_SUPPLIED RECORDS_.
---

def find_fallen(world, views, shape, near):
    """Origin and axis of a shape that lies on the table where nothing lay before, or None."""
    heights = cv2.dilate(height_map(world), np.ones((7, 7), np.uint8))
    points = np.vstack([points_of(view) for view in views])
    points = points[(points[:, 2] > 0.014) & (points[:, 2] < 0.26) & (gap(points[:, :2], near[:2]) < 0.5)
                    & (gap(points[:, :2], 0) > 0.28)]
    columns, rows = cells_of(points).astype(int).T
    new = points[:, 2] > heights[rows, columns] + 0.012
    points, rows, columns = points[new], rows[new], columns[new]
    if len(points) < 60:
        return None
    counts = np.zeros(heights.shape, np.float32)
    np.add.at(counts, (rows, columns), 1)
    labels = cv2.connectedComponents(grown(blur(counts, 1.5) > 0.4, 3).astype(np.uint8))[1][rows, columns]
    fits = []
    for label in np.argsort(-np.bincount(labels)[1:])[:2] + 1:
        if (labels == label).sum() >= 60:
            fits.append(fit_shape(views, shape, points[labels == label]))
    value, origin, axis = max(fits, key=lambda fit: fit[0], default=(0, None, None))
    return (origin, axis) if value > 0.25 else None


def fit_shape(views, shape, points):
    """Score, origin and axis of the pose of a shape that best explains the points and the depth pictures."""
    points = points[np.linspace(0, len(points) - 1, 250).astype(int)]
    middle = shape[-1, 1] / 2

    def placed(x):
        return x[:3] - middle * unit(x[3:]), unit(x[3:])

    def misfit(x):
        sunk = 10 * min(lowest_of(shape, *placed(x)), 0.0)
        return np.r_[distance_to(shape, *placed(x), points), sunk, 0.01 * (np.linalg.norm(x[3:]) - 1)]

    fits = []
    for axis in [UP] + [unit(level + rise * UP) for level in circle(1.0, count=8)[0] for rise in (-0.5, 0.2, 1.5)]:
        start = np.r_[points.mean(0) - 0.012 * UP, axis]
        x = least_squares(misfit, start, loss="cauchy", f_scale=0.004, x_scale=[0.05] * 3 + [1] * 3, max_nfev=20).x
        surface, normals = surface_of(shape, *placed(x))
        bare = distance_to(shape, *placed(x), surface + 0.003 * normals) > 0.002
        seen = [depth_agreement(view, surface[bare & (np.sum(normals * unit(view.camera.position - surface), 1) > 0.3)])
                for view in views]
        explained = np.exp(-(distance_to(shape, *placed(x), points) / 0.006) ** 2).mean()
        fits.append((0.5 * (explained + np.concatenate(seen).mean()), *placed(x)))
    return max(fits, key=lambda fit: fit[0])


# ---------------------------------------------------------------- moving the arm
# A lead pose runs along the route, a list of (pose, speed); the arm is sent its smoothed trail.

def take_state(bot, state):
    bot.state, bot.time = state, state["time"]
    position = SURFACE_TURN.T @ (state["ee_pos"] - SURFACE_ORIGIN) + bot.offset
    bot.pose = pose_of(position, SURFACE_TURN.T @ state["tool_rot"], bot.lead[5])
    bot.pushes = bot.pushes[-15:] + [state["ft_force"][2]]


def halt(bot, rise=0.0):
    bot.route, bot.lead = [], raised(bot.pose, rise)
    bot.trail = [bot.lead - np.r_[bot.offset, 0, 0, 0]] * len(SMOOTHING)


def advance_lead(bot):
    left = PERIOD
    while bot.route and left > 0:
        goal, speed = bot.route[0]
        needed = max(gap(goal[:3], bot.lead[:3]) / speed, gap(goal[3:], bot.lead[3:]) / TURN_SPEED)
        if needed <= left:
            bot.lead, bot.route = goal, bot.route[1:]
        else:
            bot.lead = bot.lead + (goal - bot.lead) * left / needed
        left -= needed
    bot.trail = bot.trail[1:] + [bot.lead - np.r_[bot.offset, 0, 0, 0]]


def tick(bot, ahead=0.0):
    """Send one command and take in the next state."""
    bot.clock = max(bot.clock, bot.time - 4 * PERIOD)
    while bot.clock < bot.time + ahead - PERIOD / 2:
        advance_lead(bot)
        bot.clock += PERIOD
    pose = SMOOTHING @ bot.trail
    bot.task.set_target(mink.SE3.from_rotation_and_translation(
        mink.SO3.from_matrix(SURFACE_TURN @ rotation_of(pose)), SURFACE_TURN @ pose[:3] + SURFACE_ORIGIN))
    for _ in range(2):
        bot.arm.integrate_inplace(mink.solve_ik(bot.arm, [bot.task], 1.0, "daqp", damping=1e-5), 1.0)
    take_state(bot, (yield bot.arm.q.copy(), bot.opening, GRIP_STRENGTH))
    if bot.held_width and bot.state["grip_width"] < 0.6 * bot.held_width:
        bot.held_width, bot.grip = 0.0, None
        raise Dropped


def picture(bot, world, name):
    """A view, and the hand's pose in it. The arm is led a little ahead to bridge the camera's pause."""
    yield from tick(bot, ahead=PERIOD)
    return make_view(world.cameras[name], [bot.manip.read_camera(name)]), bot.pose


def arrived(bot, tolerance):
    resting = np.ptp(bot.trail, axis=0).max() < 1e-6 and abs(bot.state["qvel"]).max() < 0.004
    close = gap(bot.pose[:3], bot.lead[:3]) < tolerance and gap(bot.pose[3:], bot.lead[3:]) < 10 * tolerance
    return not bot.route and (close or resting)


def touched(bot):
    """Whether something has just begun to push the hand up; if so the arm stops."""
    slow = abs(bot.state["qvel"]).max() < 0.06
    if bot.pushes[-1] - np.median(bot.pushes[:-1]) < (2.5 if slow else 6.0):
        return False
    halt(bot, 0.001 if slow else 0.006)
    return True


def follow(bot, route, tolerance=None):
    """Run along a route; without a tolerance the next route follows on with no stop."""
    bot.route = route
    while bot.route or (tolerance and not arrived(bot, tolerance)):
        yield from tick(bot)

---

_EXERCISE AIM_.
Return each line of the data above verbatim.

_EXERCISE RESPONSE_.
def find_fallen(world, views, shape, near):
    """Origin and axis of a shape that lies on the table where nothing lay before, or None."""
    heights = cv2.dilate(height_map(world), np.ones((7, 7), np.uint8))
    points = np.vstack([points_of(view) for view in views])
    points = points[(points[:, 2] > 0.014) & (points[:, 2] < 0.26) & (gap(points[:, :2], near[:2]) < 0.5)
                    & (gap(points[:, :2], 0) > 0.28)]
    columns, rows = cells_of(points).astype(int).T
    new = points[:, 2] > heights[rows, columns] + 0.012
    points, rows, columns = points[new], rows[new], columns[new]
    if len(points) < 60:
        return None
    counts = np.zeros(heights.shape, np.float32)
    np.add.at(counts, (rows, columns), 1)
    labels = cv2.connectedComponents(grown(blur(counts, 1.5) > 0.4, 3).astype(np.uint8))[1][rows, columns]
    fits = []
    for label in np.argsort(-np.bincount(labels)[1:])[:2] + 1:
        if (labels == label).sum() >= 60:
            fits.append(fit_shape(views, shape, points[labels == label]))
    value, origin, axis = max(fits, key=lambda fit: fit[0], default=(0, None, None))
    return (origin, axis) if value > 0.25 else None


def fit_shape(views, shape, points):
    """Score, origin and axis of the pose of a shape that best explains the points and the depth pictures."""
    points = points[np.linspace(0, len(points) - 1, 250).astype(int)]
    middle = shape[-1, 1] / 2

    def placed(x):
        return x[:3] - middle * unit(x[3:]), unit(x[3:])

    def misfit(x):
        sunk = 10 * min(lowest_of(shape, *placed(x)), 0.0)
        return np.r_[distance_to(shape, *placed(x), points), sunk, 0.01 * (np.linalg.norm(x[3:]) - 1)]

    fits = []
    for axis in [UP] + [unit(level + rise * UP) for level in circle(1.0, count=8)[0] for rise in (-0.5, 0.2, 1.5)]:
        start = np.r_[points.mean(0) - 0.012 * UP, axis]
        x = least_squares(misfit, start, loss="cauchy", f_scale=0.004, x_scale=[0.05] * 3 + [1] * 3, max_nfev=20).x
        surface, normals = surface_of(shape, *placed(x))
        bare = distance_to(shape, *placed(x), surface + 0.003 * normals) > 0.002
        seen = [depth_agreement(view, surface[bare & (np.sum(normals * unit(view.camera.position - surface), 1) > 0.3)])
                for view in views]
        explained = np.exp(-(distance_to(shape, *placed(x), points) / 0.006) ** 2).mean()
        fits.append((0.5 * (explained + np.concatenate(seen).mean()), *placed(x)))
    return max(fits, key=lambda fit: fit[0])


# ---------------------------------------------------------------- moving the arm
# A lead pose runs along the route, a list of (pose, speed); the arm is sent its smoothed trail.

def take_state(bot, state):
    bot.state, bot.time = state, state["time"]
    position = SURFACE_TURN.T @ (state["ee_pos"] - SURFACE_ORIGIN) + bot.offset
    bot.pose = pose_of(position, SURFACE_TURN.T @ state["tool_rot"], bot.lead[5])
    bot.pushes = bot.pushes[-15:] + [state["ft_force"][2]]


def halt(bot, rise=0.0):
    bot.route, bot.lead = [], raised(bot.pose, rise)
    bot.trail = [bot.lead - np.r_[bot.offset, 0, 0, 0]] * len(SMOOTHING)


def advance_lead(bot):
    left = PERIOD
    while bot.route and left > 0:
        goal, speed = bot.route[0]
        needed = max(gap(goal[:3], bot.lead[:3]) / speed, gap(goal[3:], bot.lead[3:]) / TURN_SPEED)
        if needed <= left:
            bot.lead, bot.route = goal, bot.route[1:]
        else:
            bot.lead = bot.lead + (goal - bot.lead) * left / needed
        left -= needed
    bot.trail = bot.trail[1:] + [bot.lead - np.r_[bot.offset, 0, 0, 0]]


def tick(bot, ahead=0.0):
    """Send one command and take in the next state."""
    bot.clock = max(bot.clock, bot.time - 4 * PERIOD)
    while bot.clock < bot.time + ahead - PERIOD / 2:
        advance_lead(bot)
        bot.clock += PERIOD
    pose = SMOOTHING @ bot.trail
    bot.task.set_target(mink.SE3.from_rotation_and_translation(
        mink.SO3.from_matrix(SURFACE_TURN @ rotation_of(pose)), SURFACE_TURN @ pose[:3] + SURFACE_ORIGIN))
    for _ in range(2):
        bot.arm.integrate_inplace(mink.solve_ik(bot.arm, [bot.task], 1.0, "daqp", damping=1e-5), 1.0)
    take_state(bot, (yield bot.arm.q.copy(), bot.opening, GRIP_STRENGTH))
    if bot.held_width and bot.state["grip_width"] < 0.6 * bot.held_width:
        bot.held_width, bot.grip = 0.0, None
        raise Dropped


def picture(bot, world, name):
    """A view, and the hand's pose in it. The arm is led a little ahead to bridge the camera's pause."""
    yield from tick(bot, ahead=PERIOD)
    return make_view(world.cameras[name], [bot.manip.read_camera(name)]), bot.pose


def arrived(bot, tolerance):
    resting = np.ptp(bot.trail, axis=0).max() < 1e-6 and abs(bot.state["qvel"]).max() < 0.004
    close = gap(bot.pose[:3], bot.lead[:3]) < tolerance and gap(bot.pose[3:], bot.lead[3:]) < 10 * tolerance
    return not bot.route and (close or resting)


def touched(bot):
    """Whether something has just begun to push the hand up; if so the arm stops."""
    slow = abs(bot.state["qvel"]).max() < 0.06
    if bot.pushes[-1] - np.median(bot.pushes[:-1]) < (2.5 if slow else 6.0):
        return False
    halt(bot, 0.001 if slow else 0.006)
    return True


def follow(bot, route, tolerance=None):
    """Run along a route; without a tolerance the next route follows on with no stop."""
    bot.route = route
    while bot.route or (tolerance and not arrived(bot, tolerance)):
        yield from tick(bot)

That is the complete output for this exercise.